On the anti-commutator of two free random variables

TL;DR

This paper derives a combinatorial formula for the free cumulants of the anti-commutator of two free random variables, linking graph theory and non-crossing partitions to analyze their distribution.

Contribution

It introduces a new formula expressing cumulants of the anti-commutator in terms of free cumulants, using bipartite graphs and non-crossing partitions, and explores its implications for free probability distributions.

Findings

Provides a formula for cumulants of $ab+ba$ in terms of free cumulants of $a$ and $b$

Connects the enumeration of certain partitions to the distribution of free Poisson variables

Suggests a graph-theoretic generalization for quadratic forms in free variables

Abstract

Let $(\kappa_n(a))_{n\geq 1}$ denote the sequence of free cumulants of a random variable $a$ in a non-commutative probability space $(\mathcal{A},\varphi)$. Based on some considerations on bipartite graphs, we provide a formula to compute the cumulants $(\kappa_n(ab+ba))_{n\geq 1}$ in terms of $(\kappa_n(a))_{n\geq 1}$ and $(\kappa_n(b))_{n\geq 1}$, where $a$ and $b$ are freely independent.
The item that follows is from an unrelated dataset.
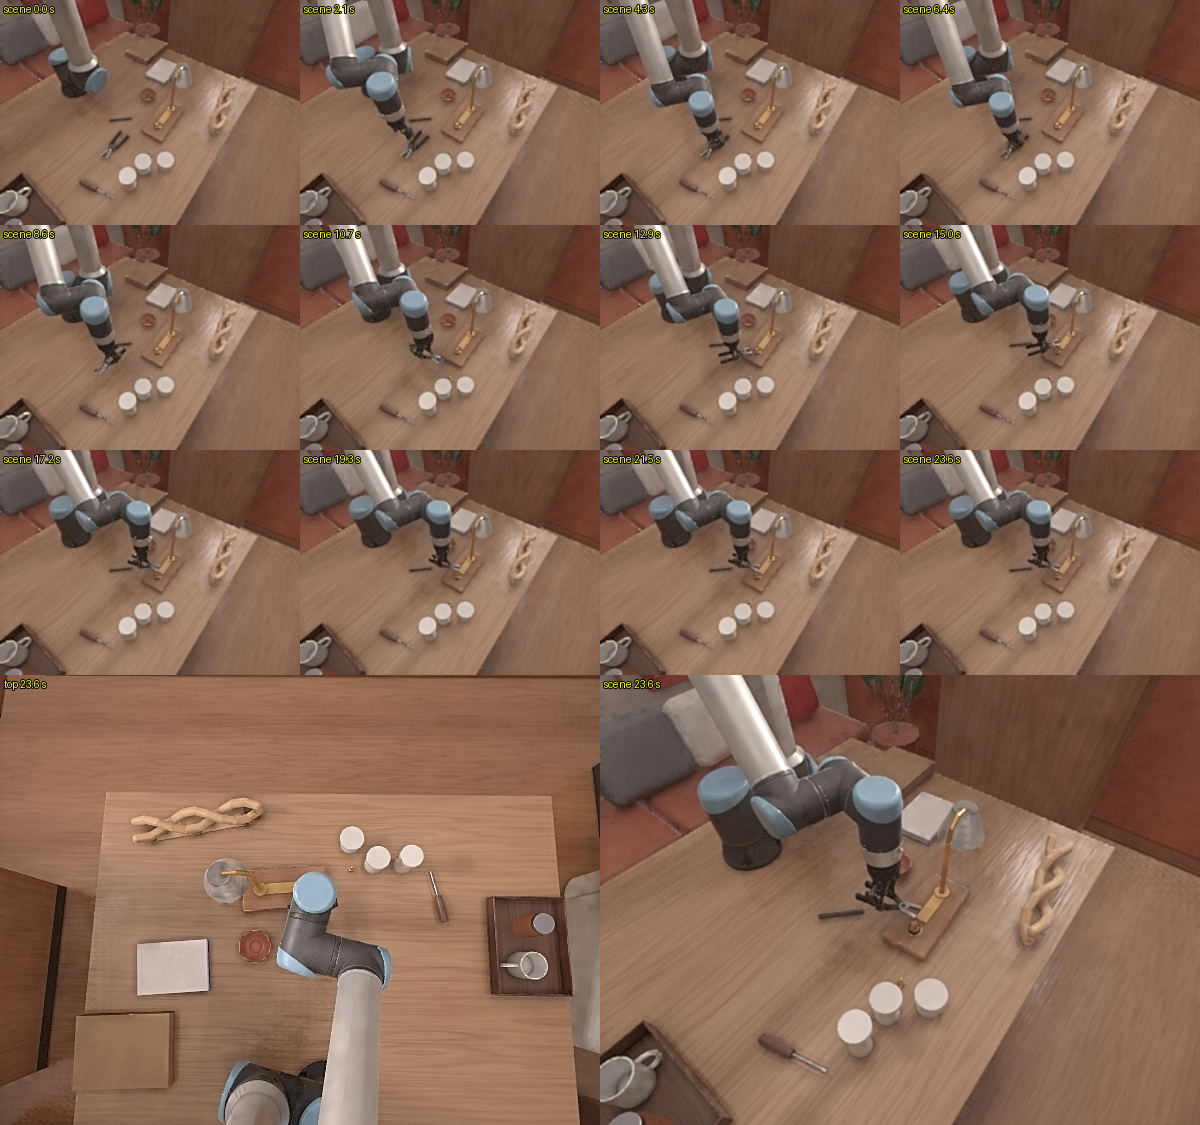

Our formula expresses the $n$-th free cumulant of $ab+ba$ as a sum indexed by partitions in the set $\mathcal{Y}_{2n}$ of non-crossing partitions of the form \[ \sigma=\{B_1,B_3,\dots, B_{2n-1},E_1,\dots,E_r\}, \quad \text{with }r\geq 0, \] such that $i\in B_{i}$ for $i=1,3,\dots,2n-1$ and $|E_j|$ even for $j\leq r$. Therefore, by studying the sets $\mathcal{Y}_{2n}$ we obtain new results regarding the distribution of $ab+ba$. For instance, the size $|\mathcal{Y}_{2n}|$ is closely related to the case when $a,b$ are free Poisson random variables of parameter 1. Our formula can also be expressed in terms of cacti graphs. This graph theoretic approach suggests a natural generalization that allows us to study quadratic forms in $k$ free random variables.